Well, I figured out that she was afraid of feet because she used to get kicked a lot. I actually walked into her recently, and she stayed away from me for a whole day. It was unintentional, but she didn't want to be anywhere near me for a while. After she slept with me that night, she was OK with me again. I've been able to walk up to her now and stroke her back, but she still doesn't like being caught on the bed during the day. She will run away from me if I try to pet her.

What changed things was my realizing that her biting was probably why she was turned into the shelter. I figured it had something to do with that, and likely she was owned by a bed-ridden individual, too. I figured that out by her complete acceptance of me when I was in bed, compared to her agitation and fear during the day when I was upright. I was not threatening to her when I was in bed.

Since then, she has come to accept me when I am sitting down, and will come to my chair and jump on my lap. She has even come to accept me when I bring her food to her and allow me to stroke her back as she goes to the food bowl. She still insists on eating away from the others.

She no longer bites me, either. She loves to get under-the-chin scratches, and will let me stroke her.

A delawed cat is more likely to bite. It's a way for them to get your attention and let you know that they are displeased. And all cats bite to kiss. It's just their way. If you are contemplating declawing your cat, you need to know about this.

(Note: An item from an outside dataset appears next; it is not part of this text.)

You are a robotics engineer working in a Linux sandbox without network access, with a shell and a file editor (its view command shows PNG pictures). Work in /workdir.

One other VERY IMPORTANT thing to consider when declawing a cat: The litter box. When you declaw a cat, the top-most joint is removed to remove the claw. This is amputation. There is no other way to say it. So, think about having all your fingers shortened by one knuckle. And a cat uses the litter box, scratching with that exposed joint. Use a rounded, self-clumping litter. Expect that your cat may have difficulty covering their deposits in the litter box. And you MUST keep the litter clean, or your cat may develop an infection in the paw. This can happen any time after the cat is declawed, since scar tissue can break, being less-elastic than normal skin tissue. 

****

On the flip side, there is Bugs. She never quite learned to keep her claws in, so I'm always getting scratched by her. I try to turn her body so that her feet are pointing away from me, but she is pretty insistent on being nose-to-nose with me. She wants to bury herself in my side and curl up on my lap. And she "makes biscuits" all the while. I get real tired of her claws. She ruins every piece of clothing I put on!

Trimming her claws is quite difficult. She never got into the grooming habit with her claws. She allows brushing and combing, to remove mats, loose hair and fleas; but not claw-clipping. I can get one, maybe two claws at each sitting. The dew claws are the worst, and longest of her claws.She is a candidate for declawing if ever there was one! She ruins carpets and furniture daily.

So, having the experience of both types of cats, and having declawed a cat myself in the past, I know what to look for.

Make your decision carefully. Consider all other options, first. If you MUST declaw your cat, consider my information. Work with your cat to adjust. Don't hit or discipline your cat for biting. Instead, try to figure out what she or he is trying to tell you.

Talk to myself, or Jackson Galaxy, if you have questions.